La ciudad de los monumentos incógnitos, la que fue capital de España, la que mantiene sus tradiciones a pesar de aquellos que se ríen de ellas (alguno incluso tildándonos de catetos por el mero hecho de defenderlas). La ciudad a las que muchos tanta pena les da, pero no tienen mejor forma de animarla que acusándola de aquello de lo que adolece. El isleño es, a todas luces, el mayor derrotista. Pero eso ya lo sabíamos.

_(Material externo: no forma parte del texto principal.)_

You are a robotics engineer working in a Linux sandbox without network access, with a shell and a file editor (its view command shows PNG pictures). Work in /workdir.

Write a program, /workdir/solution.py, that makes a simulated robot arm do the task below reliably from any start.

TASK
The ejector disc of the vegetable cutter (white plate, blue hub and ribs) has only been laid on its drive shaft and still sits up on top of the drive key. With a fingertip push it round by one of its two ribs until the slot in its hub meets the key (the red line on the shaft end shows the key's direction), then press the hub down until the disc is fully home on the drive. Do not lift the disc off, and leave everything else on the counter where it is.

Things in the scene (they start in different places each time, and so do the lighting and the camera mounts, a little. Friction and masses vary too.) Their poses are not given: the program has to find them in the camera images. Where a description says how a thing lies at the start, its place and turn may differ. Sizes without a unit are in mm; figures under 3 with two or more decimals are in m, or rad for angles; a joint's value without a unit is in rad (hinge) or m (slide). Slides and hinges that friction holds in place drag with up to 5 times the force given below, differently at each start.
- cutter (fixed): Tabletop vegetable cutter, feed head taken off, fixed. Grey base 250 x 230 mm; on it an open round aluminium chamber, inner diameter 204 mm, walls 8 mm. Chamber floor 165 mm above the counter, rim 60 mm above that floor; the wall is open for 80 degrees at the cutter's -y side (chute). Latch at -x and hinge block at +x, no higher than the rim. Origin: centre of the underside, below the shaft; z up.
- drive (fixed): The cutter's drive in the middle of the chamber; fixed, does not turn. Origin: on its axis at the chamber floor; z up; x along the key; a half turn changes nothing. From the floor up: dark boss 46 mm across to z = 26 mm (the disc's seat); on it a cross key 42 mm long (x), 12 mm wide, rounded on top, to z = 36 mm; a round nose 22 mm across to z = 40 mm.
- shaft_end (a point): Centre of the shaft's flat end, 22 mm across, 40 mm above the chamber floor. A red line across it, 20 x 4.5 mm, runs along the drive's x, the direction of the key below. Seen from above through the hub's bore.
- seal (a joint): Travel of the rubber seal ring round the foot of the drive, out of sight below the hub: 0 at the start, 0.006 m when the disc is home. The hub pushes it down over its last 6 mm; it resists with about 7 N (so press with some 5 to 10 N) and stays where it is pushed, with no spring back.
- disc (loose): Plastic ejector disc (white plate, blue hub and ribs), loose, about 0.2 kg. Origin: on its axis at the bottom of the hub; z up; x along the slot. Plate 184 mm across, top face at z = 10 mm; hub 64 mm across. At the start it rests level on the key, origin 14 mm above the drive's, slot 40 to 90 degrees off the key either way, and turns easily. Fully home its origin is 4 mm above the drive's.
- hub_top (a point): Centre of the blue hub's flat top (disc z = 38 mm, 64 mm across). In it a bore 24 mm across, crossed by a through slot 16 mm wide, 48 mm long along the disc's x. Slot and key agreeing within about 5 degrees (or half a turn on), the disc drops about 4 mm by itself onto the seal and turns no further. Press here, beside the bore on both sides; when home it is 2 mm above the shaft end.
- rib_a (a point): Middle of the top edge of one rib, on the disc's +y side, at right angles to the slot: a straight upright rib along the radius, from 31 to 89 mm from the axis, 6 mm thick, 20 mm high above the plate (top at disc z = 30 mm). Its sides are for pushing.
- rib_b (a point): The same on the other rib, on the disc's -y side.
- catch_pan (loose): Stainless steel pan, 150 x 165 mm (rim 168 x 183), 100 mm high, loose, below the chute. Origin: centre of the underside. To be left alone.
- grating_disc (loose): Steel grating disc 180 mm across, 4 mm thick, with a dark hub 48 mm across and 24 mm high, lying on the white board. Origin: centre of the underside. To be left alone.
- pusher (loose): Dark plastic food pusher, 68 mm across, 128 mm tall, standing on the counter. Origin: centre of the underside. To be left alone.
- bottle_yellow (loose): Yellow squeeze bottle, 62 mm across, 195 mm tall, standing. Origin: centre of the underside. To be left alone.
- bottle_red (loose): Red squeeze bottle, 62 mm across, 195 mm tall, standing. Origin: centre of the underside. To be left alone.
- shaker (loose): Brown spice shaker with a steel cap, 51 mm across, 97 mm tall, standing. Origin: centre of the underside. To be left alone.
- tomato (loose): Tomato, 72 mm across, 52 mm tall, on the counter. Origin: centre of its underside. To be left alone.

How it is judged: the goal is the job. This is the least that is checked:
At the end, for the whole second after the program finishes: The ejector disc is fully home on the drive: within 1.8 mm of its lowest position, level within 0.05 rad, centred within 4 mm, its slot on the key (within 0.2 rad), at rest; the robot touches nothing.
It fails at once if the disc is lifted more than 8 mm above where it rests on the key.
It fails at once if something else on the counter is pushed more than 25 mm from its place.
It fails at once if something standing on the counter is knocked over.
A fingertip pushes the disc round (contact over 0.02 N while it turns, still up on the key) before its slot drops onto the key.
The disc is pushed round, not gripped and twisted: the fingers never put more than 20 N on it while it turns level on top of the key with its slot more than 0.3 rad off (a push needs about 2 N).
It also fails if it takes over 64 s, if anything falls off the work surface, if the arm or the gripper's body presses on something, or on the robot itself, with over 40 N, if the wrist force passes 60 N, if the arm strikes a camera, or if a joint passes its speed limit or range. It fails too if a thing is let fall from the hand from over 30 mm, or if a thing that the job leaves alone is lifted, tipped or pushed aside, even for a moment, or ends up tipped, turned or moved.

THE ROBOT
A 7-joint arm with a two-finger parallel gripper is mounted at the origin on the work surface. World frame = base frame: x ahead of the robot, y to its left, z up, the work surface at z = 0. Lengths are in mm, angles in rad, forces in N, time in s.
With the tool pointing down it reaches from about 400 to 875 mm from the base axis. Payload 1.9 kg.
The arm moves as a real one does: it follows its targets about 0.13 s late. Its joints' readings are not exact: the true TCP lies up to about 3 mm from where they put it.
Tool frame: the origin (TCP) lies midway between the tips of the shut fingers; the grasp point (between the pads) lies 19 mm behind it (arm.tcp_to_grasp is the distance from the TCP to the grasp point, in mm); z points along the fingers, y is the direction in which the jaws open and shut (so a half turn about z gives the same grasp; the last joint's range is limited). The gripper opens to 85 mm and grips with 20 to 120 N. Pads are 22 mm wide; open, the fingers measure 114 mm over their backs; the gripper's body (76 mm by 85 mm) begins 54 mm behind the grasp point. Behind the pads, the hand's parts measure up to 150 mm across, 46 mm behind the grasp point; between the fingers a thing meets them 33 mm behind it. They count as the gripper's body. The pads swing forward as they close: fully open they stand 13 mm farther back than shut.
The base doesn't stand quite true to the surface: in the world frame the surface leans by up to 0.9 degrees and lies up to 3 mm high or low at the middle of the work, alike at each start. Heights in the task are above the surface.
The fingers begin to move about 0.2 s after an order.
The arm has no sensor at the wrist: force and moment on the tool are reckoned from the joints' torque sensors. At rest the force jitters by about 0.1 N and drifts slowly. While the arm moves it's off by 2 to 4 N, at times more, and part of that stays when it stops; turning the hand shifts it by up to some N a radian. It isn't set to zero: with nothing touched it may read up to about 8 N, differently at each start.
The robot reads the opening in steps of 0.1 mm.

Sin embargo, retomando el párrafo inicial, qué satisfacción cuando encontramos en la red páginas y cuentas dedicadas a nuestra ciudad. Y te fijas que en la mayoría se muestran recuerdos de lo que fue no hace tanto y añoramos -ahora, echamos aquello en falta-. Comentarios de muchos deseando volver aunque sea a pasar unos días, y otros para el resto de sus días. Rabias porque no la ven salir a flote. Siempre el tema de la política local (según una gran mayoría los culpables directos del estado entristecido y deficitario en que se encuentra San Fernando). Pero ante todo nostalgias. Lógico, se pensará. 

Lógico...

Porque al que vive en La Isla o la piensa desde la distancia no deja de importarle su futuro, y le gusta acordarse de aquella vida que dejó en sus calles, en sus barrios. Y desde Facebook o Twitter muchos de los que la añoramos podemos asomarnos a través de sus imágenes a esas estampas inmóviles, que a más de uno nos gustaría que fuesen uno de esos cierros desde donde admirar el movimiento que las fotografías nos hacen imaginar. Participar de su realidad y seguir formando parte de ella. 

Es de agradecer ese esfuerzo de los promotores de estas ideas por hacer realidad el sueño de algunos de mirar por la ventana y respirar sus aires, que por más que me digan no... No son los mismos que los de fuera de sus fronteras.